The Euro 96 victory was certainly appreciated by Klinsmann and Kuntz’s compatriots as though it were not too dissimilar from a world title.
“We had a funny experience when we were flying back to Frankfurt after the final,” Klinsmann says. “Suddenly, two fighter jets were alongside our aircraft. I screamed to my wife: ‘Look outside the window!’ The fighter pilots were waving at us from the cockpit, they were so close! They gave us an escort into the airport. That is something you never forget.”
And how does a fan perceive a European title?
Portugal are yet to win a World Cup, but Ricardo de Almeida Gomes has seen his nation lose a Euros final – against Greece in 2004 – and win one – beating France in 2016 for their first and so far only major trophy.
“I was 11 years old during the 2004 final and I got very lucky to watch the game live,” he tells The Independent. “My grandpa had two tickets for every Portugal match as well as all the knockouts.

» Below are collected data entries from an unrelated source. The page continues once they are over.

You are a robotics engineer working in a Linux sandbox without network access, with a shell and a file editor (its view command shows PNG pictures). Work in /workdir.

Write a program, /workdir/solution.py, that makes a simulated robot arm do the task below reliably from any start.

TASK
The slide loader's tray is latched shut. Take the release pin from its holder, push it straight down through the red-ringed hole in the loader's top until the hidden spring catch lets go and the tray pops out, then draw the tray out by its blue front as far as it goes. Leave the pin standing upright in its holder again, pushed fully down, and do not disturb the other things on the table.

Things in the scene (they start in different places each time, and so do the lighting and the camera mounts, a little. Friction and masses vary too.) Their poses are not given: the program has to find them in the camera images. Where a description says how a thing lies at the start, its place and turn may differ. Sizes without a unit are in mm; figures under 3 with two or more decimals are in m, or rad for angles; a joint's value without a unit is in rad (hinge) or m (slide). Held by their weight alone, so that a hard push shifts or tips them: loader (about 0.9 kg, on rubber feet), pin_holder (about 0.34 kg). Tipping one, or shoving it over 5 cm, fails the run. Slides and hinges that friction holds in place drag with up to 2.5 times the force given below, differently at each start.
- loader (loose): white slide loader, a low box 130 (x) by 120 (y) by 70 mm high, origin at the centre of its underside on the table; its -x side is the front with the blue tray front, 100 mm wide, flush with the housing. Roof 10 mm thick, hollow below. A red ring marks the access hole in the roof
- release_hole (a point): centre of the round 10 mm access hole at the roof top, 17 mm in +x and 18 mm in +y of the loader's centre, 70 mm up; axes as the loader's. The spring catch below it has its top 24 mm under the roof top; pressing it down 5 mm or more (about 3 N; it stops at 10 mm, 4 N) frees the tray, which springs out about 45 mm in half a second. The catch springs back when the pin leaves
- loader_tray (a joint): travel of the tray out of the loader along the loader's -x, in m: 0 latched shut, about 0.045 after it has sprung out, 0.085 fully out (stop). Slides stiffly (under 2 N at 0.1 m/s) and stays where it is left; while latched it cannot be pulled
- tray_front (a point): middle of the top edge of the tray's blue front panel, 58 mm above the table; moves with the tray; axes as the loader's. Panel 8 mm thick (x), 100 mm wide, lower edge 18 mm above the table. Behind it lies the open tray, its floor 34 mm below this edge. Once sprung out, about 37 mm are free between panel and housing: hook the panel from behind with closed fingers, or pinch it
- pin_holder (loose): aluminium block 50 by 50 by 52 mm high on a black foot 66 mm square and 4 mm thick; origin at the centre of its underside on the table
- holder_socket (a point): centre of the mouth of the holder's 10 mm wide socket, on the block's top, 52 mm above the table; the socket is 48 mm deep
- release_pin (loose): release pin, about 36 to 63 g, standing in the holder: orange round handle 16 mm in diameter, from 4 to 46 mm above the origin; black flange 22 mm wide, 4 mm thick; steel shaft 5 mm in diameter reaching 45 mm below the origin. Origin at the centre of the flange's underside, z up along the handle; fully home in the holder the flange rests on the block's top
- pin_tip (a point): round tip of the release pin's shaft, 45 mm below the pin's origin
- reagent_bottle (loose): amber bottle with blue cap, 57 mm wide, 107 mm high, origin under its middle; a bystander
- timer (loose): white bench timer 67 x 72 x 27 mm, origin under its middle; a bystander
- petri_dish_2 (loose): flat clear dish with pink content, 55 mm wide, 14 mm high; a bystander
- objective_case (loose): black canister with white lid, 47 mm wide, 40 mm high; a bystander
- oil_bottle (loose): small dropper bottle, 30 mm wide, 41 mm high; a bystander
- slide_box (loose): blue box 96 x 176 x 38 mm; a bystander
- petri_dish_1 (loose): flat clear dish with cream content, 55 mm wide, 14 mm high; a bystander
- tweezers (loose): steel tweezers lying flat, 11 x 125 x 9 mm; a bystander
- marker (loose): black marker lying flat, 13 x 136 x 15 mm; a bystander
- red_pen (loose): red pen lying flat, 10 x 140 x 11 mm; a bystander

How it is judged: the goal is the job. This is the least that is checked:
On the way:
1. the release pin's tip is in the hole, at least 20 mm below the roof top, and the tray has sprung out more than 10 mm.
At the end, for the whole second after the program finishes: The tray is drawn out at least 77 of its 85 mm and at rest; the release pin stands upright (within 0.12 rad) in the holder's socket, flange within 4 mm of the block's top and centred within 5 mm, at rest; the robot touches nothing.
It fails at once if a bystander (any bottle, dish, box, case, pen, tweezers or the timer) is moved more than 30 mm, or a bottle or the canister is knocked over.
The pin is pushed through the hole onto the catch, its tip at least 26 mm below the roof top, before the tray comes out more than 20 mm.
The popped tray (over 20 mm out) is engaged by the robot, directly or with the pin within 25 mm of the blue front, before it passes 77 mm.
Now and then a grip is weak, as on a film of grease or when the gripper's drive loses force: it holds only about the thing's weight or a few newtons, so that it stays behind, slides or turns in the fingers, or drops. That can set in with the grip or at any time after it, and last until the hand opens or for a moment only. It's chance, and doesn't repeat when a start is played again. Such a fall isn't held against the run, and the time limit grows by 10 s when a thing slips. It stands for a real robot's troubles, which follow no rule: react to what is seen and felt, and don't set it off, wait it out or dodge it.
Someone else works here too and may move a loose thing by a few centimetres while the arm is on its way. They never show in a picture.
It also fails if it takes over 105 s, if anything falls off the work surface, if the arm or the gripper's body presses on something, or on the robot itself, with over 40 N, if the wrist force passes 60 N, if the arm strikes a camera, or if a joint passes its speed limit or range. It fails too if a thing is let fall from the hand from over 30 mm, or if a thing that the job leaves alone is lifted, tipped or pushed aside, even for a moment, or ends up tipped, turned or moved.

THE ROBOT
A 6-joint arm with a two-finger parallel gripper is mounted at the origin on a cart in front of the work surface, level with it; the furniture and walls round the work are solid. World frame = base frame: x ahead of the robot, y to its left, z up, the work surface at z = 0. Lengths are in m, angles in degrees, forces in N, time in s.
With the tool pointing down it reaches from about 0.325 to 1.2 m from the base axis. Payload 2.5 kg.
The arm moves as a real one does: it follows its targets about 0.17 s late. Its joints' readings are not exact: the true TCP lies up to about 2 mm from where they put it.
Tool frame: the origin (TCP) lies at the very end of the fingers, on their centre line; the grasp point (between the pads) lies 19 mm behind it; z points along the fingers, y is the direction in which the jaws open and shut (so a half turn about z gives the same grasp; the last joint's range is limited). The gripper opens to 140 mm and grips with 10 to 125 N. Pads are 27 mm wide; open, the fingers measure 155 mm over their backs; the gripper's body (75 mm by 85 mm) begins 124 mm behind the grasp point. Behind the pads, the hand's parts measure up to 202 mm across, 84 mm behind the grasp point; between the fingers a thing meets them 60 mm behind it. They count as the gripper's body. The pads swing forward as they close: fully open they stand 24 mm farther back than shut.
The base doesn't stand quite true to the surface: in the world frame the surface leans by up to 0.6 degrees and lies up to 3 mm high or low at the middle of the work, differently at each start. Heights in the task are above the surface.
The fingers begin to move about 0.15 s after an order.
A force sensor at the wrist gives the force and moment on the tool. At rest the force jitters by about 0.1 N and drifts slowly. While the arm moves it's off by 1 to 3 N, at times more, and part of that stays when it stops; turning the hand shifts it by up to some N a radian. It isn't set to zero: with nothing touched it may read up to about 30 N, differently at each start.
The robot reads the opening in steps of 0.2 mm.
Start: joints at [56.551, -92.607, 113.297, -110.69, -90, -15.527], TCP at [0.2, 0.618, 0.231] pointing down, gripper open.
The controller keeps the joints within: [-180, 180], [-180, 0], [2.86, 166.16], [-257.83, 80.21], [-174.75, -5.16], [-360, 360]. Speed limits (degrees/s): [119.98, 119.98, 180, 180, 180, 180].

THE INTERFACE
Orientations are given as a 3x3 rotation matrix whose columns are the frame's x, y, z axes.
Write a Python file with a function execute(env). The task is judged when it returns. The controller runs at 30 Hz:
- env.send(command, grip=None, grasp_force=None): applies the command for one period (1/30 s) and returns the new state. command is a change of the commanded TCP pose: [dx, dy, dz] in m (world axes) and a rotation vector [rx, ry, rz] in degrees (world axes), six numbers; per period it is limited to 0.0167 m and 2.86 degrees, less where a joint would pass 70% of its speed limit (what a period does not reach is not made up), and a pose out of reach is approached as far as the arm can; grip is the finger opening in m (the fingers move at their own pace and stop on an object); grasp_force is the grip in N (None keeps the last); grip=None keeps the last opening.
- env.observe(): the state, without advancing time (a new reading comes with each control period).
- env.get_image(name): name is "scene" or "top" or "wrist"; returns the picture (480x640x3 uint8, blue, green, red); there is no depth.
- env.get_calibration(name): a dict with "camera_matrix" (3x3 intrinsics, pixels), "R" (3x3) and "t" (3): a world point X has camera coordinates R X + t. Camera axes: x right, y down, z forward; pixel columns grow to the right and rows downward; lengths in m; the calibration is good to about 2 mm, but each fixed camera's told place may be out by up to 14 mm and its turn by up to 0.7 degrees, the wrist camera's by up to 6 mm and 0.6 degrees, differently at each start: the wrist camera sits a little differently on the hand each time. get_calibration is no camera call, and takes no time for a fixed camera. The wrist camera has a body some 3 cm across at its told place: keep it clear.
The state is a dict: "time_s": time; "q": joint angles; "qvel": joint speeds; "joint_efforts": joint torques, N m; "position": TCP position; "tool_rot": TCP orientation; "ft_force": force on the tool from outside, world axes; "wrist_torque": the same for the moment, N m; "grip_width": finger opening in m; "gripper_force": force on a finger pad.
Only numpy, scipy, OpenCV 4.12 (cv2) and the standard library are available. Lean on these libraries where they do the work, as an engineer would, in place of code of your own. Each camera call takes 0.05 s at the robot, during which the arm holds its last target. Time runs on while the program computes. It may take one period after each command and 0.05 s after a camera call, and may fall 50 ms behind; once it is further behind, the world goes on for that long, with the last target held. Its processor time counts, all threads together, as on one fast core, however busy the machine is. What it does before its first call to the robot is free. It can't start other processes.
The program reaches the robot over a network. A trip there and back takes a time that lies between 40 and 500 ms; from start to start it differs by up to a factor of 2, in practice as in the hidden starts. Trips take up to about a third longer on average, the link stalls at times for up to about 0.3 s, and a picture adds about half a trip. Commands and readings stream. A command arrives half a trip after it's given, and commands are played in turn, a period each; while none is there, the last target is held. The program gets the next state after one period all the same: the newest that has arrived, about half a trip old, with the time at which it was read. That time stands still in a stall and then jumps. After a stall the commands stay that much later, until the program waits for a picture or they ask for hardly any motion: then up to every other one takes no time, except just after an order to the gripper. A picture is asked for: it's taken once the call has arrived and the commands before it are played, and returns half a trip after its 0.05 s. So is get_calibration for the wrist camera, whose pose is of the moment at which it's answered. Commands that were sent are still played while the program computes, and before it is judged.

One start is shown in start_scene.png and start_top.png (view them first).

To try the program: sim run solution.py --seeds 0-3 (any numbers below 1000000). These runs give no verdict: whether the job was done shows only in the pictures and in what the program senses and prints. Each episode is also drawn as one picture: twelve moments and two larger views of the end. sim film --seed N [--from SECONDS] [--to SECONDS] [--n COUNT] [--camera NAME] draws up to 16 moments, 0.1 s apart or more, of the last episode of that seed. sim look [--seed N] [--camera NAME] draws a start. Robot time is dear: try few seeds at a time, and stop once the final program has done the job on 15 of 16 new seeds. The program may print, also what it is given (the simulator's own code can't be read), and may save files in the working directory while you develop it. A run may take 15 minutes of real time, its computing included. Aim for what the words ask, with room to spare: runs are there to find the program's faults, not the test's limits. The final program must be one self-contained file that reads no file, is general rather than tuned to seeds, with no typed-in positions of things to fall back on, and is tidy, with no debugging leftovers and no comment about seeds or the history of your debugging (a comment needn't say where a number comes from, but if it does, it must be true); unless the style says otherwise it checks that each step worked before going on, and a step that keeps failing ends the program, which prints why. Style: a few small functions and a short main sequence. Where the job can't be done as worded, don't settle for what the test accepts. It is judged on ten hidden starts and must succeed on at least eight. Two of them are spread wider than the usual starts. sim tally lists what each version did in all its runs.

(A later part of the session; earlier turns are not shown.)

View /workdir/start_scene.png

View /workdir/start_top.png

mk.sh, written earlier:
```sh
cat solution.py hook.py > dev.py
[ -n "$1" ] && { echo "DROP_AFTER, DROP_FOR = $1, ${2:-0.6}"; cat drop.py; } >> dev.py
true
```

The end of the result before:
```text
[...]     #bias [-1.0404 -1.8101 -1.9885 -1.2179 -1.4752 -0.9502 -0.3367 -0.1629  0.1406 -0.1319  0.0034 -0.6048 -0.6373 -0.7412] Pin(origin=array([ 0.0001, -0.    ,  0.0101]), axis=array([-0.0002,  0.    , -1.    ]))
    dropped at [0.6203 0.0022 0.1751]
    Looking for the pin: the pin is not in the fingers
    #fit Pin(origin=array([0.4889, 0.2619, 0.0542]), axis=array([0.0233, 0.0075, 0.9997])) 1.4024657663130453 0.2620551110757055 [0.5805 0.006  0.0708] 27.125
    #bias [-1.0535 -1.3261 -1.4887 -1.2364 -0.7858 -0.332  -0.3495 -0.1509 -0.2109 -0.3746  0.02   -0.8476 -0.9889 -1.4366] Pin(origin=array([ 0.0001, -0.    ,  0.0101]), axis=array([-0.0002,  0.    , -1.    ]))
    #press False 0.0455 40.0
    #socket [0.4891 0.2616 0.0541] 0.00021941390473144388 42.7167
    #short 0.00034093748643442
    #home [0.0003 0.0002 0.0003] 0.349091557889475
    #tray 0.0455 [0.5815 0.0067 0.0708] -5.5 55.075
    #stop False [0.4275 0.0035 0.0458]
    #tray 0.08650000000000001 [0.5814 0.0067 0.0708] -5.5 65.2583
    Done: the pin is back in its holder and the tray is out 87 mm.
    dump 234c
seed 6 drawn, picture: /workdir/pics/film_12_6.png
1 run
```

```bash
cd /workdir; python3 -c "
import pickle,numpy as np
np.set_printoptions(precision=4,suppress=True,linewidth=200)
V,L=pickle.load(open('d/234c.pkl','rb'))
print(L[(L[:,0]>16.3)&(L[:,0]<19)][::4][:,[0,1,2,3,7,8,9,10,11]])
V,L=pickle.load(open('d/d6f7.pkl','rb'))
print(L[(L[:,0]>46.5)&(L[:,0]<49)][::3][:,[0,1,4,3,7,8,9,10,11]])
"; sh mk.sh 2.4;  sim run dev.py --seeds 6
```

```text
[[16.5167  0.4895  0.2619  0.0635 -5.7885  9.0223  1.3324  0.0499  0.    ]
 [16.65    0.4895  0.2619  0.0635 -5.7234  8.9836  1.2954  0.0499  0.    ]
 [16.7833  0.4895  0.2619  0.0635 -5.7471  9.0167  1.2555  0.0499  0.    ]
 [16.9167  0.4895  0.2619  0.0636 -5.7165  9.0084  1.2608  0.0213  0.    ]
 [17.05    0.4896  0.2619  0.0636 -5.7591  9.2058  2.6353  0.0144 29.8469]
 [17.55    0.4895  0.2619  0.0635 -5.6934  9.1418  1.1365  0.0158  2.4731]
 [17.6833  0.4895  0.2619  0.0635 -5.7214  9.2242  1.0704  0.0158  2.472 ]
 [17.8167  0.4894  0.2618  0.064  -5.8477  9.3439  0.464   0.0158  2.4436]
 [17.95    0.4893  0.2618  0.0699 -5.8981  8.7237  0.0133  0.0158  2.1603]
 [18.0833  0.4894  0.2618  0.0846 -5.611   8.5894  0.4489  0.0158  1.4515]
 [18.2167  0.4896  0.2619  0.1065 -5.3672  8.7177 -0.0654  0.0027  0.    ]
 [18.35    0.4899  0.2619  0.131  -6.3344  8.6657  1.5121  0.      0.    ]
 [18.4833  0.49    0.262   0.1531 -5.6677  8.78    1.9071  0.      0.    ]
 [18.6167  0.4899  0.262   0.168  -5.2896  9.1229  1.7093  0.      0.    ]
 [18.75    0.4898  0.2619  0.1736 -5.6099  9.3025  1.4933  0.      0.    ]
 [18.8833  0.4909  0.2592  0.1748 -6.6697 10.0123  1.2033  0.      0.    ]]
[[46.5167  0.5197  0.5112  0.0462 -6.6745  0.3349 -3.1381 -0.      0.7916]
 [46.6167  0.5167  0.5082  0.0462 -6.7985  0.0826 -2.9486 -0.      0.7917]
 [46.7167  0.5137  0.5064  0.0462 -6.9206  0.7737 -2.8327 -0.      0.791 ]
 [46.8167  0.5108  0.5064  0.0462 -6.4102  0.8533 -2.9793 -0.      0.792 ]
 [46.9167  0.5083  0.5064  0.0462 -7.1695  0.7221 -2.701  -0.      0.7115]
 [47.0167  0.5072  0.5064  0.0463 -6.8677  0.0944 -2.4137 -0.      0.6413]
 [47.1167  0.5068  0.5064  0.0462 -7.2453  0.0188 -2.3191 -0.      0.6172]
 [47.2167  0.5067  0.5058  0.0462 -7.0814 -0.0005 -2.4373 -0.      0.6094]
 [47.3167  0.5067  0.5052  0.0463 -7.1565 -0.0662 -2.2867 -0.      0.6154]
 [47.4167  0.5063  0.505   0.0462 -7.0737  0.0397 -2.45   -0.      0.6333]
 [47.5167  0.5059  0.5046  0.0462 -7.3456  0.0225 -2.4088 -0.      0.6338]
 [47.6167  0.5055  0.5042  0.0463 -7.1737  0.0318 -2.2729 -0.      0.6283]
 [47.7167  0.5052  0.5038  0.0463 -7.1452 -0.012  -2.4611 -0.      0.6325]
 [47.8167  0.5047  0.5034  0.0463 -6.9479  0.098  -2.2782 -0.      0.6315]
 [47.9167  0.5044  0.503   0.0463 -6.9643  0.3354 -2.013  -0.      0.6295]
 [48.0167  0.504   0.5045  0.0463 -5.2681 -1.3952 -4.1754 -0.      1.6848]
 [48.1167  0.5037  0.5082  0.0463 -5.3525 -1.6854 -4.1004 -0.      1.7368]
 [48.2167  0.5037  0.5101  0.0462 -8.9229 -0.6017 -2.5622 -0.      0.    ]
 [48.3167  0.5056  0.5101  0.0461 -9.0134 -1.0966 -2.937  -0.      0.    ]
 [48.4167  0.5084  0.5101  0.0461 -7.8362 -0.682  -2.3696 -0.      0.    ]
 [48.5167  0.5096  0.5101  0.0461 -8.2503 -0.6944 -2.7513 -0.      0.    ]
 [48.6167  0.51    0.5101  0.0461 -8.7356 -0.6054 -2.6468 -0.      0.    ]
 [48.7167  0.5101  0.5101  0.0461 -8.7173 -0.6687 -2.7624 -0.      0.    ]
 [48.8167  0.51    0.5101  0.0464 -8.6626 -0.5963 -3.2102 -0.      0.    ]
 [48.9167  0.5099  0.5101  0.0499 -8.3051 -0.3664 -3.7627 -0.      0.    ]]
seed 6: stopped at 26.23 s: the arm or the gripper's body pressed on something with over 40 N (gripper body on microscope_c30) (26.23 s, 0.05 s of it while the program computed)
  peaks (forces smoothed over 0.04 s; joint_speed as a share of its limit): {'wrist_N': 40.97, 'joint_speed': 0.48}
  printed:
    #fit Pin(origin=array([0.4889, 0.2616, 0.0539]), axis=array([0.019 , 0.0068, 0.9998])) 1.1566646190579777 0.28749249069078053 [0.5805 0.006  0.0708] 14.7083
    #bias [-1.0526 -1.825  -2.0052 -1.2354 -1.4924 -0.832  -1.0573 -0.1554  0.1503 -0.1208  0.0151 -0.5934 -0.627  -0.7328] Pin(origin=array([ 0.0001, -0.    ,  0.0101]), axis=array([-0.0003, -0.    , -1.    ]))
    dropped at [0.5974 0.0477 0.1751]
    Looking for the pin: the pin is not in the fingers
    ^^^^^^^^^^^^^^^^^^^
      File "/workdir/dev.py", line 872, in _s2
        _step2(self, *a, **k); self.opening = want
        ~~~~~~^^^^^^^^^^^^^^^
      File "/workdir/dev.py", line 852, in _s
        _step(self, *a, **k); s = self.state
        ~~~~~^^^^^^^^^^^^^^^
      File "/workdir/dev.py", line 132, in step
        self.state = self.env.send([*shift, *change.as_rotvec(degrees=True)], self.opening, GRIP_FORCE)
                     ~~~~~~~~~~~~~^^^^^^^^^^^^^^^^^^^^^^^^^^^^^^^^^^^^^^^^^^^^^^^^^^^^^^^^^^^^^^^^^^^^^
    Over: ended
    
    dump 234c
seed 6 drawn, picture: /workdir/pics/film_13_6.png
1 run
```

“As I was the youngest in the family, he asked me first which match I would be interested in watching. My answer was right off the bat, ‘the final!’ I remember him telling me, ‘well, Portugal might not make it,’ but I couldn’t care less.
“I remember going to the newly-built Estadio da Luz dressed in a Portugal shirt and face fully-painted in red, green and yellow.
“I remember we had many more opportunities than Greece, but sadly that is not enough to win. When it was half-time, I do recall saying to my grandpa that we would lose. We had many more chances on goal, but the header from [Angelos] Charisteas killed us.
“Despite the World Cup having more ‘fame’, I truly believe winning a Euros is harder. Taking out the European teams, the only ones that may compete at a World Cup are Brazil or Argentina.”
De Almeida Gomes attended Portugal’s second group game at Euro 2016, against Austria in Paris. It ended 0-0, and Portugal would in fact reach the knockouts with three draws from the first round. Against all odds, they defeated hosts France 1-0 in the final after extra time.
“The final, I remember watching it in our living room in Portugal with a lot of family members,” De Almeida Gomes says. “We were easily 20 people cramped in, watching on a small TV. It was a nerve-wracking match to watch.
“When Eder scored, I cannot remember jumping and screaming with joy so much in my life. Finally, when the match concluded, the whole family in my living room and the city of Lisbon was going nuts!”
If England are to beat Italy at Wembley Stadium on Sunday, London – and living rooms all over the country – will surely erupt in similar fashion.
It may be a strange thing to win a European Championship, but in its immediate aftermath, there is nothing but ecstasy.